La condition honteuse de manager IT

Et, tout comme notre franchouillard de service refusait en 1914 d'admettre qu'il avait le même nombre de doigts de pieds qu'un Allemand, le CMO se refuse à voir qu'il est devenu un manager IT même si son budget numérique (ne pas dire informatique) devient supérieur à celui du CIO.
Ah, condition honteuse que celle de manager IT ! Comment un stratège du marketing pourrait-il s'abaisser à ramper dans les tranchées boueuses pour tenter de faire en sorte qu'un système soit opérationnel ? Comment pourrait-il vivre où grouillent des fournisseurs qui ne pensent qu'à grignoter le rata budgétaire dès que le CMO a le dos tourné ? Comment pourrait-il accepter d'être au front tandis que sa douce amie la clientèle virevolte à l'arrière (ou plutôt à l'avant, en fait) au son du jazz omnicanal et du cancan ubiquitaire ?
Dans la tranchée d'en face, le CIO a l'habitude de tout cela. Il creuse. Il s'enterre. Il fait face aux attaques chimiques des directions métier. Et pourtant, il doit continuer d'avancer, de faire fonctionner la machine de guerre. Comme dans toute guerre, il y a des morts, par exemple quand une attaque de puces vient sucer les budgets à cause d'une mauvaise lecture des contrats de licence en hébreux archaïque.

La douce volupté de la défaite

Pour éviter de devoir retourner dans les tranchées, la défaite peut être une bonne idée. Bon, finalement, gérer la GRC en SaaS, c'est peu stratégique. Et puis, entretenir les ponts sur le Rhin et la Meuse pour relier la GRC au reste, ça coûte cher et c'est compliqué. Alors, refiler le bazar au CIO, finalement, ce n'est peut-être pas une mauvaise idée.
Le tout, c'est de pouvoir continuer à grignoter un peu de SaaS au marché noir, discrètement. Tant pis pour le rationnement budgétaire et la récupération officielle de toute l'IT par le CIO. Enfin, il suffit de céder aux sirènes des acteurs du cloud débarquant sur les plages. Ils offrent des chewing-gums et des tas de goodies qui valent bien les bas en nylon.

PublicitéLes états-tampons, garantie de la paix ?

Pour éviter que les confrontations ne dégénèrent, la stratégie millénaire a toujours été de créer des états-tampons, garants de la séparation géographique des belligérants. Ainsi, entre la France de Louis XIV et le Saint-Empire Romain Germanique, surgirent diverses principautés. En 1830, la création de la Belgique fut considérée de la même façon. On peut ajouter au nombre aussi bien le Luxembourg que la Suisse.
Entre CMO et CIO, on trouve également de ces territoires à la pérennité ou à la neutralité peu garanties.

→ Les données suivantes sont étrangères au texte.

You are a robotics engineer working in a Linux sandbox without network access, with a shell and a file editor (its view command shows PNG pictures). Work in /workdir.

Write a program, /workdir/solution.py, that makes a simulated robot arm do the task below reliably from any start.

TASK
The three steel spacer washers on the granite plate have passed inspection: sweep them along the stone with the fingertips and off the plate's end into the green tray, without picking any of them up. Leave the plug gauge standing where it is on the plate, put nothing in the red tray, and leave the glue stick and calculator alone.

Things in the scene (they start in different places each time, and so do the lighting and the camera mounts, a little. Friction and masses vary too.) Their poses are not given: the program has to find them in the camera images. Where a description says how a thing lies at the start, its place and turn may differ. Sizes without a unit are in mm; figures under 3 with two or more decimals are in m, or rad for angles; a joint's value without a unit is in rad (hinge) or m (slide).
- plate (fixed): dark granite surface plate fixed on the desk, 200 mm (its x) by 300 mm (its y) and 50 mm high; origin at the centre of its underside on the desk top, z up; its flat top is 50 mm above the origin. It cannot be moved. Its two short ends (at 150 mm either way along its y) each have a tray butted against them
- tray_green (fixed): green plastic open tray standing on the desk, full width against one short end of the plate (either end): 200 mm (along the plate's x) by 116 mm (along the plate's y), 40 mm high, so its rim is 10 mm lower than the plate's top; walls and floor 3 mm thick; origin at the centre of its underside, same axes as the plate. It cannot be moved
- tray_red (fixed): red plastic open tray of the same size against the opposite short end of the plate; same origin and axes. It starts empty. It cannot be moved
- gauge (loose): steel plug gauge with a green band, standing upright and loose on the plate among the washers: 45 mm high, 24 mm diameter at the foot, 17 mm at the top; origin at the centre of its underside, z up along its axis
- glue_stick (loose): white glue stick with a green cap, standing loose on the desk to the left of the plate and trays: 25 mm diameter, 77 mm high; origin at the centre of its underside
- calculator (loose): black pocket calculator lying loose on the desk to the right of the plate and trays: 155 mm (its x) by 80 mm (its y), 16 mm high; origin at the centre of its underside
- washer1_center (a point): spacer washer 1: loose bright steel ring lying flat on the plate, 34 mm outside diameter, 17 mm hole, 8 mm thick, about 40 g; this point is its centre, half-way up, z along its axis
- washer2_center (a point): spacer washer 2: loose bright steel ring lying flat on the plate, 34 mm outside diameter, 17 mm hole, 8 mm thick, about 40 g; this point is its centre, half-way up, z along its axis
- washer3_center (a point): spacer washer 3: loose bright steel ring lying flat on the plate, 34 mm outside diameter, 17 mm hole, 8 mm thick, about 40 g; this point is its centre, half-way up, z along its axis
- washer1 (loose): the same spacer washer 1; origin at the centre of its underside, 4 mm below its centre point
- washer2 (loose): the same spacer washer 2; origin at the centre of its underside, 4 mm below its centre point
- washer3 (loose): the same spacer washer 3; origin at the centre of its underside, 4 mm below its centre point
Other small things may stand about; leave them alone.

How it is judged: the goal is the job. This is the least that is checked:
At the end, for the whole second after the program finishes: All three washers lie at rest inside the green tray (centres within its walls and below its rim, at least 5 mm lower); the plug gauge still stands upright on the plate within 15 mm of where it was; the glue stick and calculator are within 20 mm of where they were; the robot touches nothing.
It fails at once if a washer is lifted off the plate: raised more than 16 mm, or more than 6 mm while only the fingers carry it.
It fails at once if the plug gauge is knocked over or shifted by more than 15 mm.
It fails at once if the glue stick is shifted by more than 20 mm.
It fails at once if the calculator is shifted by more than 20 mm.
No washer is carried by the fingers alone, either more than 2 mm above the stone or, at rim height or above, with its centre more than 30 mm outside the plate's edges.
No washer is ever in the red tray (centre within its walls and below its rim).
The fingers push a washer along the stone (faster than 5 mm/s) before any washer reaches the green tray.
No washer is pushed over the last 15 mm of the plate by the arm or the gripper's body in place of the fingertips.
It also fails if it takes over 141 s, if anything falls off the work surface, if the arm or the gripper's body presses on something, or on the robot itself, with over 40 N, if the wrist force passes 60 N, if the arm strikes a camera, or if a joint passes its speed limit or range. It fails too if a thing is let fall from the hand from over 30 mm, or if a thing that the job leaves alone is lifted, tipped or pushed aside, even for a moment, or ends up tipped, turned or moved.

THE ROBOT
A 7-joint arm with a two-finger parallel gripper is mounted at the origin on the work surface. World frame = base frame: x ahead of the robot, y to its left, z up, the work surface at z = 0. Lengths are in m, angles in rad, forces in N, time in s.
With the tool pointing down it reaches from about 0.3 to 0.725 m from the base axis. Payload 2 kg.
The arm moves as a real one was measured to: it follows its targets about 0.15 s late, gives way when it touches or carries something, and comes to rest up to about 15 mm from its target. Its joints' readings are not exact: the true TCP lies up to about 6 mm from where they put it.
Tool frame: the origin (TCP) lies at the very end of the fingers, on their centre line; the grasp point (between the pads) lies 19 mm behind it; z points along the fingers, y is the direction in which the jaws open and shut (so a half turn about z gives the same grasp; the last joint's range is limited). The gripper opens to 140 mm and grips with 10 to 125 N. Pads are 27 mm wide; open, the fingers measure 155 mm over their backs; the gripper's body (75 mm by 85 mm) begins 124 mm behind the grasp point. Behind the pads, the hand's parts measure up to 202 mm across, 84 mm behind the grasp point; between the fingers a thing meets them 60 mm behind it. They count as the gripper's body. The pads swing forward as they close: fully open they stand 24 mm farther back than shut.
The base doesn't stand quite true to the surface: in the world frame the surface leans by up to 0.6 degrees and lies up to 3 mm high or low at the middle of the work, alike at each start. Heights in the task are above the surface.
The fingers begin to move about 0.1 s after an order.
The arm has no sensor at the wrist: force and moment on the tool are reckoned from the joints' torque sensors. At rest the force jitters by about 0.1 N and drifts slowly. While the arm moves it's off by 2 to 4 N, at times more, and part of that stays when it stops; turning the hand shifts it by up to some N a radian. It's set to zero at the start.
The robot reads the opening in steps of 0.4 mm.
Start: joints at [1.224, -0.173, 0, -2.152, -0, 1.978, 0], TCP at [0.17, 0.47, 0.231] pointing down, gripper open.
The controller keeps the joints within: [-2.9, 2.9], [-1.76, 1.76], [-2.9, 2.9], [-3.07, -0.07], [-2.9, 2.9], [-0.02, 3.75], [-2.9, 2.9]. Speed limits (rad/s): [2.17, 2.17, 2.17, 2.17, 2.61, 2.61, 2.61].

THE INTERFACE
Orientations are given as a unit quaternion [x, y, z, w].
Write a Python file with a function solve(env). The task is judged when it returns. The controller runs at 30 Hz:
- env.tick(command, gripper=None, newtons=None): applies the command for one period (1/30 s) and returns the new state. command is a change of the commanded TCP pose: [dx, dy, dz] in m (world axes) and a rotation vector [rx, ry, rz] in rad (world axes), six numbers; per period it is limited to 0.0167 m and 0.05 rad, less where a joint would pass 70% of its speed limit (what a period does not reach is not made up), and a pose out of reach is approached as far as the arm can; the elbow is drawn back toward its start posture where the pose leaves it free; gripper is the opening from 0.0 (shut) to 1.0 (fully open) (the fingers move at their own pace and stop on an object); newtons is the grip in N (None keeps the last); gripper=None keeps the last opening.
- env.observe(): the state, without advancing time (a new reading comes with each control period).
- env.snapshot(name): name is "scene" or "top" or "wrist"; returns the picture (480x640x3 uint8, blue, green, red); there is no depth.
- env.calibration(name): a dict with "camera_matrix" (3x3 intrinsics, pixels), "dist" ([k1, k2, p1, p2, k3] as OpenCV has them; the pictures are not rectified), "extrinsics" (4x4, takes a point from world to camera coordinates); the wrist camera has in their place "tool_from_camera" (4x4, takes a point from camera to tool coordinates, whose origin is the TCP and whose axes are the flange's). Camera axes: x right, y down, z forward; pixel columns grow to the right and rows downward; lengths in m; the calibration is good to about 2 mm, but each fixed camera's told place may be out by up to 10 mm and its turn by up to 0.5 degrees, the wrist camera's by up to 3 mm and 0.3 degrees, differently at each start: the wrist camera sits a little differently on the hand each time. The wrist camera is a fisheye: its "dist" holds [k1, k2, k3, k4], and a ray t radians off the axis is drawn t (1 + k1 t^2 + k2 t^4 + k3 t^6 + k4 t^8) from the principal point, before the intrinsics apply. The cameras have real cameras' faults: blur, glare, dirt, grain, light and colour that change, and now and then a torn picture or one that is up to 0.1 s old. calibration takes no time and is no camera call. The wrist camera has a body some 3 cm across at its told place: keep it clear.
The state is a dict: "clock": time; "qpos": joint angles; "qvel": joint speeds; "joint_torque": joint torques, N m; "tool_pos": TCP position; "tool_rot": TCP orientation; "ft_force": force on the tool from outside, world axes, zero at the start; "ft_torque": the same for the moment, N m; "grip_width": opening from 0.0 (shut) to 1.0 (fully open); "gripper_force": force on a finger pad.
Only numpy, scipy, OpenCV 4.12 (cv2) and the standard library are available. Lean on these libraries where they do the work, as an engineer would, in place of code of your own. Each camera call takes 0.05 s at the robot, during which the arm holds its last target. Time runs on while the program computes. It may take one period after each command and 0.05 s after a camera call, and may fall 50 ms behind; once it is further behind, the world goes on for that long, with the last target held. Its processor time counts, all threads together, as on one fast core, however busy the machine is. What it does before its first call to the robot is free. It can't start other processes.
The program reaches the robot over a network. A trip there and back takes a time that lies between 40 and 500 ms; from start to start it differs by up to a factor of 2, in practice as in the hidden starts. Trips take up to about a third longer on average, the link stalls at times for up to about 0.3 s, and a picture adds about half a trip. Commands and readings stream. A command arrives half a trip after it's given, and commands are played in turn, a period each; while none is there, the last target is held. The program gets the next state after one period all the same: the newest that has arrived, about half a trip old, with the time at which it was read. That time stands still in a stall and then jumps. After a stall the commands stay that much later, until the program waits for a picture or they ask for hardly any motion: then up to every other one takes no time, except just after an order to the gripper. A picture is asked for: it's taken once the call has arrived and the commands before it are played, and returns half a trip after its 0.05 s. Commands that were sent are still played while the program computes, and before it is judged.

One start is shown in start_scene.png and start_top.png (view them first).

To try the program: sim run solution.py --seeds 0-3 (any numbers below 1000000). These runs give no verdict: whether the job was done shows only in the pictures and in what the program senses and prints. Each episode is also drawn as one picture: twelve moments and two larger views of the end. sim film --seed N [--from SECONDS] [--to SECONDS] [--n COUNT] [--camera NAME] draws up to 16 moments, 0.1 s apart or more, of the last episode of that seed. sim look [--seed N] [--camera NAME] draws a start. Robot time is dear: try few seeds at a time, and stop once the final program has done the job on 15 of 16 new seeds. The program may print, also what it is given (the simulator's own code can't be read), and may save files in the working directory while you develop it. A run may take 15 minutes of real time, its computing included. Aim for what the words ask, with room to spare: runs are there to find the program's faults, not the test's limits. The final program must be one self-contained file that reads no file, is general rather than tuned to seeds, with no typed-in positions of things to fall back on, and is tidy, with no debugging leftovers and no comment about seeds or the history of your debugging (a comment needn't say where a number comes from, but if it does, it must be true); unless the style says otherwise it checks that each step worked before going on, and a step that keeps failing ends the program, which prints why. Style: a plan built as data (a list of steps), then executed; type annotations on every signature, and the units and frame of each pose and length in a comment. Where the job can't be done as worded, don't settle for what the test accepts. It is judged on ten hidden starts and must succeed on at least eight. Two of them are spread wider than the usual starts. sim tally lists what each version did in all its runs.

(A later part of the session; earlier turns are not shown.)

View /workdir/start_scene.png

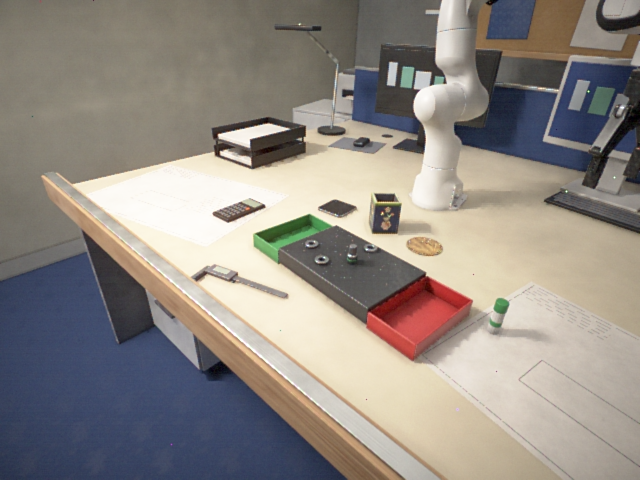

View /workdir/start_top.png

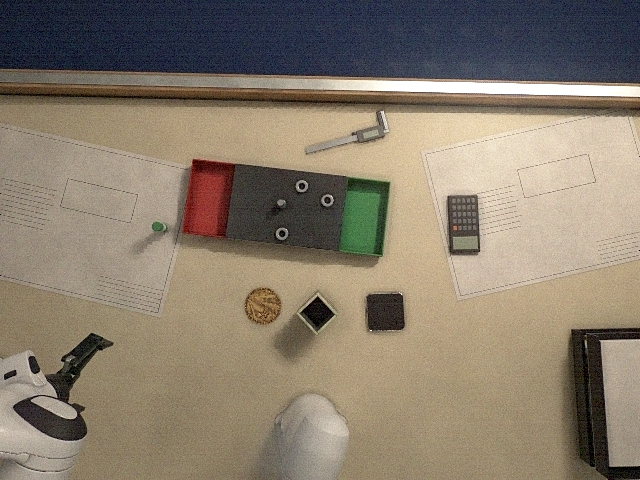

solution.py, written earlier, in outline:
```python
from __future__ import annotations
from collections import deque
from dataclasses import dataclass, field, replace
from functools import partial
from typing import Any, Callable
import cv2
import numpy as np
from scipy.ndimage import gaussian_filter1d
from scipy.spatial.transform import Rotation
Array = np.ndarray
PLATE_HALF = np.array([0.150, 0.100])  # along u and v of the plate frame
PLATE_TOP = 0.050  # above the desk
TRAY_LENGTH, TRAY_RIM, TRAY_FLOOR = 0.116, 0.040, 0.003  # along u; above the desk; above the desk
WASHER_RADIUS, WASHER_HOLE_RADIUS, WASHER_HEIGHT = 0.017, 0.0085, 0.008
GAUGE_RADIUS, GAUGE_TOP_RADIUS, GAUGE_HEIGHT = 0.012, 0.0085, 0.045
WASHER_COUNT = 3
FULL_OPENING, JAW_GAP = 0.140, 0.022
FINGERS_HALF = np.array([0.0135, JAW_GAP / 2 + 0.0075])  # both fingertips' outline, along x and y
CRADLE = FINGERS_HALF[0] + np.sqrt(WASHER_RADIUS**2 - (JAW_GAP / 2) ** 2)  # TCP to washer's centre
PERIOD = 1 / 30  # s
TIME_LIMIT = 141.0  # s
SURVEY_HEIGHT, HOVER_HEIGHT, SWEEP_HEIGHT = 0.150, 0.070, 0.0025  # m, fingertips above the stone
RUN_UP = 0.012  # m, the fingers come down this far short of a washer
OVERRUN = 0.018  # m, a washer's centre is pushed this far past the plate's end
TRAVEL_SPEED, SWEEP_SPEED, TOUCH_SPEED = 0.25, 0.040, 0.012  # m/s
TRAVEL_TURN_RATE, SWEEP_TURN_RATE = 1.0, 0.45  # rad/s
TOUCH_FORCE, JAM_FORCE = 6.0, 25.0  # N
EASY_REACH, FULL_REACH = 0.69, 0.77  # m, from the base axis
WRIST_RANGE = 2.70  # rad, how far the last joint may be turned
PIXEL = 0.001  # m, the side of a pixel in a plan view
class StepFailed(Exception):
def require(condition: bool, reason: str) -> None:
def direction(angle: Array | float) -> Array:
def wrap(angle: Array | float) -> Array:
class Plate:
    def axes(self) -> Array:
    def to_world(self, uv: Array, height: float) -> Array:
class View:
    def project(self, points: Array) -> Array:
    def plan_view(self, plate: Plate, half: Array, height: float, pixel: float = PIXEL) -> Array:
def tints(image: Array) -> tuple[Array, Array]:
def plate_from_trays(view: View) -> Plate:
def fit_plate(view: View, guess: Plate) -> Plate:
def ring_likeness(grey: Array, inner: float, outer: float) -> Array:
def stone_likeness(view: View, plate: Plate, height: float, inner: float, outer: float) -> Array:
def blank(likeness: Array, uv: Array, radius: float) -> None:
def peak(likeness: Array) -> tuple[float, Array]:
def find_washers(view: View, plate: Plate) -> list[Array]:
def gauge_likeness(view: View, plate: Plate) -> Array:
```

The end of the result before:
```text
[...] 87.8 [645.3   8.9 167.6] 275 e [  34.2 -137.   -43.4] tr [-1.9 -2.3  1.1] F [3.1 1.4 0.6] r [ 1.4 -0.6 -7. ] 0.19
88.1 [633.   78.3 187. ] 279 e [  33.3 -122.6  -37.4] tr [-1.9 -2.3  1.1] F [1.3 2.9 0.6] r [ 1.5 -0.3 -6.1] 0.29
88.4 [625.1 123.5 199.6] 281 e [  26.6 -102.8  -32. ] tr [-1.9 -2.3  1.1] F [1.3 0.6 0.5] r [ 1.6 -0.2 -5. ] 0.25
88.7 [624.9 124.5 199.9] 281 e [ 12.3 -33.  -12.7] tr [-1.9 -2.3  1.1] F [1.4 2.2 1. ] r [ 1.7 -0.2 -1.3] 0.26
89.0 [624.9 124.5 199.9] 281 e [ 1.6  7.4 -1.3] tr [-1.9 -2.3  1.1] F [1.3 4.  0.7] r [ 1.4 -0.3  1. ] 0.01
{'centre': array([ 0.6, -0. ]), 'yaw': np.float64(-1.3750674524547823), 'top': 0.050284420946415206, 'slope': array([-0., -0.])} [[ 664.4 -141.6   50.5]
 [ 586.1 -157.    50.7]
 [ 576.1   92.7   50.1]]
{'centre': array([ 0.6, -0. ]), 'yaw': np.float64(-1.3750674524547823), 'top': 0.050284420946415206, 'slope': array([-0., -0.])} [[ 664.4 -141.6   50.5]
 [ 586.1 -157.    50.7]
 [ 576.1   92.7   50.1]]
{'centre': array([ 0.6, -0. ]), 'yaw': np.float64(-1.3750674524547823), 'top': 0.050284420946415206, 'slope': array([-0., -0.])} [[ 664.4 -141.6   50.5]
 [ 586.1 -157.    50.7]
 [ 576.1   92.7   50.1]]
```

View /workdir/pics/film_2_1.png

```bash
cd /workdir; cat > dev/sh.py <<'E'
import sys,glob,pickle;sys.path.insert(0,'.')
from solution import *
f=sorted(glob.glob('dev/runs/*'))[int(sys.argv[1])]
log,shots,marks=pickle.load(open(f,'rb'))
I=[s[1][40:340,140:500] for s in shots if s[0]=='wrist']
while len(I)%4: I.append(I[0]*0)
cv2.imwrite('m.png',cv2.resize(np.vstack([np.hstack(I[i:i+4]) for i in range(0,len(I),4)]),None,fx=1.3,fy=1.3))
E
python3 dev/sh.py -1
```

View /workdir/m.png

Utilisant des outils numériques mais opérant dans la communication, le Community Manager est typiquement un état-tampon entre CIO et CMO. Plus récemment est apparu le CDO (Chief Digital Officer). Là, bizarrement, CIO et CMO se sont sentis comme la belette et le petit lapin face au chat de la fable de Jean de La Fontaine. Peut-être, en Belgique, Bruxelles allait-il mettre d'accord Berlin et Paris.
Il était temps, sans doute, de passer à de nouvelles relations.

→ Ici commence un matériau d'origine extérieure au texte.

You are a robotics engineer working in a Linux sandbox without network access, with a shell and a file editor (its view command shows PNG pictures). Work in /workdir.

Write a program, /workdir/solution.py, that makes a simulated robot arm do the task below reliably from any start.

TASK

Les meilleurs amis du monde

Vous avez lu l'histoire du Directeur Informatique, comment il vécut, comment il est mort. Ça vous plu, hein ? Vous en demandez encore. Eh bien, écoutez l'histoire du CMO et du CIO.
Ils ont fini par comprendre qu'ils avaient intérêt à travailler ensemble. Une belle stratégie omnicanale a besoin d'une belle technologie pour être opérationnelle. Est-ce pour autant la fin de la guerre ? N'en soyons pas si sûr. Gageons que quelques dépassements budgétaires ou les importations de SaaS en shadow-IT continueront de semer une certaine brouille. Mais, globalement, CMO et CIO forment désormais un beau couple.